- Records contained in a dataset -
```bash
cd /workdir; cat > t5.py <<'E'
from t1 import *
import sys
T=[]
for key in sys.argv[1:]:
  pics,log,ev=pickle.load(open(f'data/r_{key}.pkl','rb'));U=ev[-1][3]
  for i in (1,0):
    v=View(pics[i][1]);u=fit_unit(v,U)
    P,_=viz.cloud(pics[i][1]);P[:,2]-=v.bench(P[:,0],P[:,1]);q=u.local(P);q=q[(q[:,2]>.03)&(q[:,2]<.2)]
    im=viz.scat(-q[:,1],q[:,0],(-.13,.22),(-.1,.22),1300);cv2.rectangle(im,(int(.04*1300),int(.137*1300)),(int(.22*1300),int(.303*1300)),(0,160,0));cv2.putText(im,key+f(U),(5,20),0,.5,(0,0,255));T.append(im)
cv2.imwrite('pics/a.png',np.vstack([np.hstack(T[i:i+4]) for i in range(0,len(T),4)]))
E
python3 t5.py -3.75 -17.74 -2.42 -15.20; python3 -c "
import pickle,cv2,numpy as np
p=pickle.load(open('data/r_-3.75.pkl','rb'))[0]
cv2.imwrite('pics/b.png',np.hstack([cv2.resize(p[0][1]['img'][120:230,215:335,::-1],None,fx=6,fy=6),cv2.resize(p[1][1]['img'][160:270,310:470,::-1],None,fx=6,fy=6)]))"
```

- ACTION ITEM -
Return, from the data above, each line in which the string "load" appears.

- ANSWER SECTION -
  pics,log,ev=pickle.load(open(f'data/r_{key}.pkl','rb'));U=ev[-1][3]
p=pickle.load(open('data/r_-3.75.pkl','rb'))[0]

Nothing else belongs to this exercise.